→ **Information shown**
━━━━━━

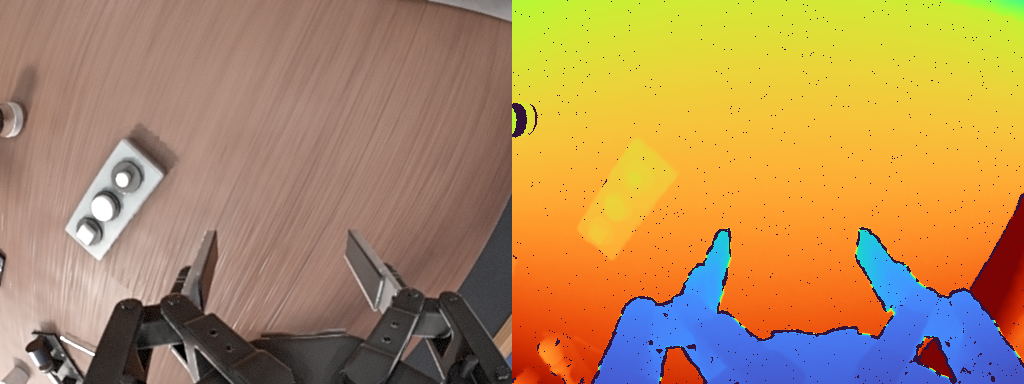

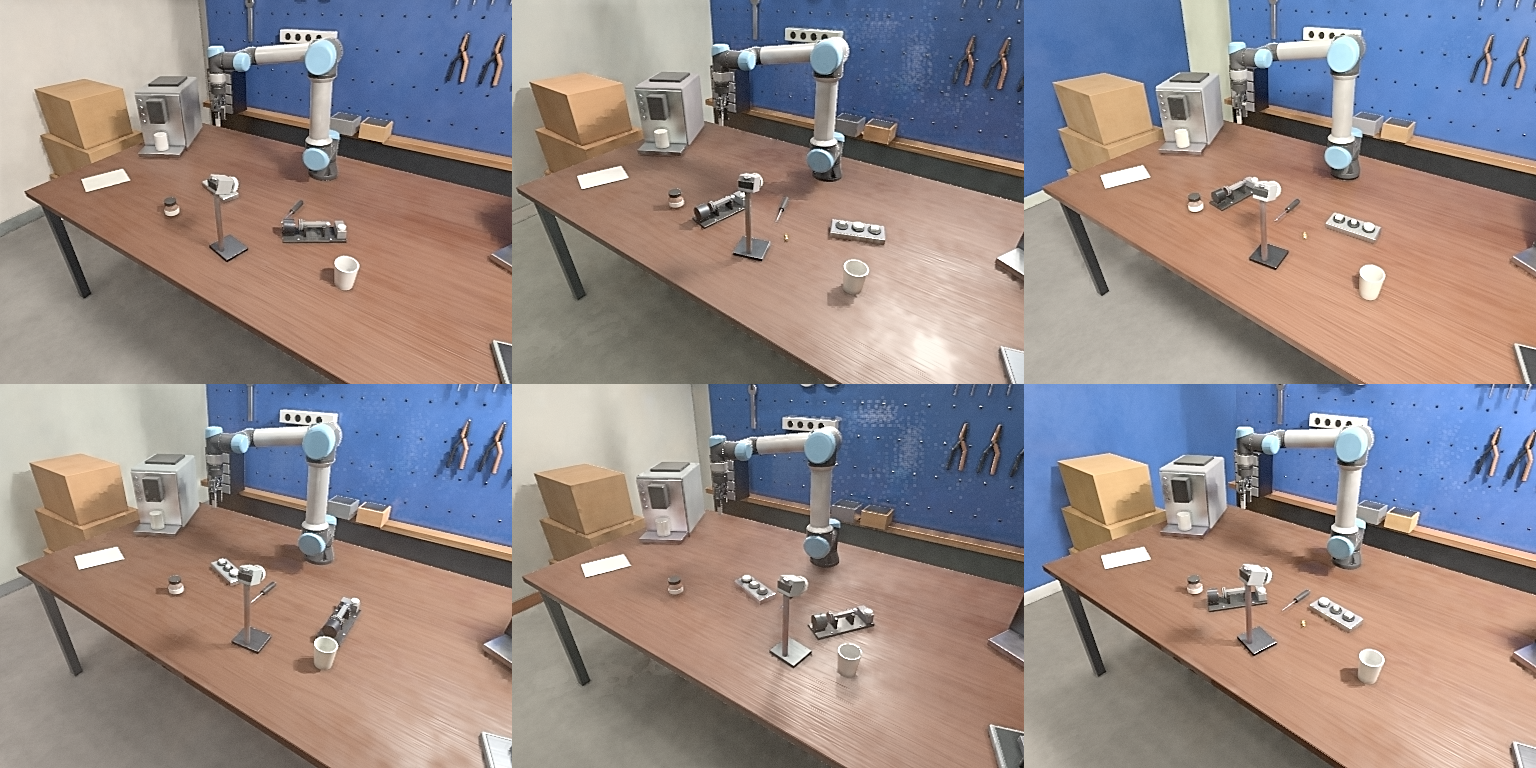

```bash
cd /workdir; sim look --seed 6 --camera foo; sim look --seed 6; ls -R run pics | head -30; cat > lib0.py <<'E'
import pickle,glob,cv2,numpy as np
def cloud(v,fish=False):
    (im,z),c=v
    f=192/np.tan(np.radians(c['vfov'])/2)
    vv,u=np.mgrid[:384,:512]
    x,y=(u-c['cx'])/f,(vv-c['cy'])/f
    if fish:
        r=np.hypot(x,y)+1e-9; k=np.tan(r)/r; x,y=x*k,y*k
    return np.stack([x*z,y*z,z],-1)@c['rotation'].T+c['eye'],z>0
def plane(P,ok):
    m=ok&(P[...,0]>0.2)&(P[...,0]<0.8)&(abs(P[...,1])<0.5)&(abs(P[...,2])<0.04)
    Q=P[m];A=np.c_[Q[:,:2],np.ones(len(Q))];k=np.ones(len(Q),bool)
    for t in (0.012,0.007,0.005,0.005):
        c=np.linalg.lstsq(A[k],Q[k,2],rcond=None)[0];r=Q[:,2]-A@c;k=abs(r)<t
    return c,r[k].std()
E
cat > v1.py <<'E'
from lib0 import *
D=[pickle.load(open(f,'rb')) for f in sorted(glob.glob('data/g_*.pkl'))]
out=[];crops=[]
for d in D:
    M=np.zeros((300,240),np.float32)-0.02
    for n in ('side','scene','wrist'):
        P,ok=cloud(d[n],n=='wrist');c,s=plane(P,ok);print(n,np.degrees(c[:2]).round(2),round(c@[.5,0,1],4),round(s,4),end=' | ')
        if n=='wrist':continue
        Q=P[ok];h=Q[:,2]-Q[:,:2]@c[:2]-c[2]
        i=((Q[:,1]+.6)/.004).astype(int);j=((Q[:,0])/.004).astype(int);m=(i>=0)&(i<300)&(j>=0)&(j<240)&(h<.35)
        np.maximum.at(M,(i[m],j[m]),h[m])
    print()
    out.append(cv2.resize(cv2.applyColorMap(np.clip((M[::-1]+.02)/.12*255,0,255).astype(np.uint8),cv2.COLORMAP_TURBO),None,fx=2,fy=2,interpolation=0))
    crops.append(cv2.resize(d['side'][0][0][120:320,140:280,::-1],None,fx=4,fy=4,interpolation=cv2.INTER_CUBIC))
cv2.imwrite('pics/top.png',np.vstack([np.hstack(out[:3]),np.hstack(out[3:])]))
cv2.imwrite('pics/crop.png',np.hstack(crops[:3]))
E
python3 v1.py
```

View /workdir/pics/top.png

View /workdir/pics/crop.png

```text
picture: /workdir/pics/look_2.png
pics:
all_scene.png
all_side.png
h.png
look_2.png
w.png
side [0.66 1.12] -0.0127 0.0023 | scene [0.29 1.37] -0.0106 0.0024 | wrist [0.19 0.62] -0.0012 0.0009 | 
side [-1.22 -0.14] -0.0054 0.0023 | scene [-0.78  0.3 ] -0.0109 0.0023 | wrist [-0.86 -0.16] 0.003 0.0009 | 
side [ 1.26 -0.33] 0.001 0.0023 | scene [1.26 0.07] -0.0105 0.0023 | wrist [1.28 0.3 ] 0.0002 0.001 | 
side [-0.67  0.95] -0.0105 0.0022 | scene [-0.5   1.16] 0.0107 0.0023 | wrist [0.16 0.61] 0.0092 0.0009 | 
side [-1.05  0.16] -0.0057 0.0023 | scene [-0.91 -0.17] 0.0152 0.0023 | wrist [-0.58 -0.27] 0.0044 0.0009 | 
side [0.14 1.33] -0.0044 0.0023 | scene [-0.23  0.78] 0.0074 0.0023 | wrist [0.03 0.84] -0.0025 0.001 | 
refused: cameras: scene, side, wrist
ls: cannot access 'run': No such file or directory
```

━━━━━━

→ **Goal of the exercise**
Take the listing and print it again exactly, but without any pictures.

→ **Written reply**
```bash
cd /workdir; sim look --seed 6 --camera foo; sim look --seed 6; ls -R run pics | head -30; cat > lib0.py <<'E'
import pickle,glob,cv2,numpy as np
def cloud(v,fish=False):
    (im,z),c=v
    f=192/np.tan(np.radians(c['vfov'])/2)
    vv,u=np.mgrid[:384,:512]
    x,y=(u-c['cx'])/f,(vv-c['cy'])/f
    if fish:
        r=np.hypot(x,y)+1e-9; k=np.tan(r)/r; x,y=x*k,y*k
    return np.stack([x*z,y*z,z],-1)@c['rotation'].T+c['eye'],z>0
def plane(P,ok):
    m=ok&(P[...,0]>0.2)&(P[...,0]<0.8)&(abs(P[...,1])<0.5)&(abs(P[...,2])<0.04)
    Q=P[m];A=np.c_[Q[:,:2],np.ones(len(Q))];k=np.ones(len(Q),bool)
    for t in (0.012,0.007,0.005,0.005):
        c=np.linalg.lstsq(A[k],Q[k,2],rcond=None)[0];r=Q[:,2]-A@c;k=abs(r)<t
    return c,r[k].std()
E
cat > v1.py <<'E'
from lib0 import *
D=[pickle.load(open(f,'rb')) for f in sorted(glob.glob('data/g_*.pkl'))]
out=[];crops=[]
for d in D:
    M=np.zeros((300,240),np.float32)-0.02
    for n in ('side','scene','wrist'):
        P,ok=cloud(d[n],n=='wrist');c,s=plane(P,ok);print(n,np.degrees(c[:2]).round(2),round(c@[.5,0,1],4),round(s,4),end=' | ')
        if n=='wrist':continue
        Q=P[ok];h=Q[:,2]-Q[:,:2]@c[:2]-c[2]
        i=((Q[:,1]+.6)/.004).astype(int);j=((Q[:,0])/.004).astype(int);m=(i>=0)&(i<300)&(j>=0)&(j<240)&(h<.35)
        np.maximum.at(M,(i[m],j[m]),h[m])
    print()
    out.append(cv2.resize(cv2.applyColorMap(np.clip((M[::-1]+.02)/.12*255,0,255).astype(np.uint8),cv2.COLORMAP_TURBO),None,fx=2,fy=2,interpolation=0))
    crops.append(cv2.resize(d['side'][0][0][120:320,140:280,::-1],None,fx=4,fy=4,interpolation=cv2.INTER_CUBIC))
cv2.imwrite('pics/top.png',np.vstack([np.hstack(out[:3]),np.hstack(out[3:])]))
cv2.imwrite('pics/crop.png',np.hstack(crops[:3]))
E
python3 v1.py
```

View /workdir/pics/top.png

View /workdir/pics/crop.png

```text
picture: /workdir/pics/look_2.png
pics:
all_scene.png
all_side.png
h.png
look_2.png
w.png
side [0.66 1.12] -0.0127 0.0023 | scene [0.29 1.37] -0.0106 0.0024 | wrist [0.19 0.62] -0.0012 0.0009 | 
side [-1.22 -0.14] -0.0054 0.0023 | scene [-0.78  0.3 ] -0.0109 0.0023 | wrist [-0.86 -0.16] 0.003 0.0009 | 
side [ 1.26 -0.33] 0.001 0.0023 | scene [1.26 0.07] -0.0105 0.0023 | wrist [1.28 0.3 ] 0.0002 0.001 | 
side [-0.67  0.95] -0.0105 0.0022 | scene [-0.5   1.16] 0.0107 0.0023 | wrist [0.16 0.61] 0.0092 0.0009 | 
side [-1.05  0.16] -0.0057 0.0023 | scene [-0.91 -0.17] 0.0152 0.0023 | wrist [-0.58 -0.27] 0.0044 0.0009 | 
side [0.14 1.33] -0.0044 0.0023 | scene [-0.23  0.78] 0.0074 0.0023 | wrist [0.03 0.84] -0.0025 0.001 | 
refused: cameras: scene, side, wrist
ls: cannot access 'run': No such file or directory
```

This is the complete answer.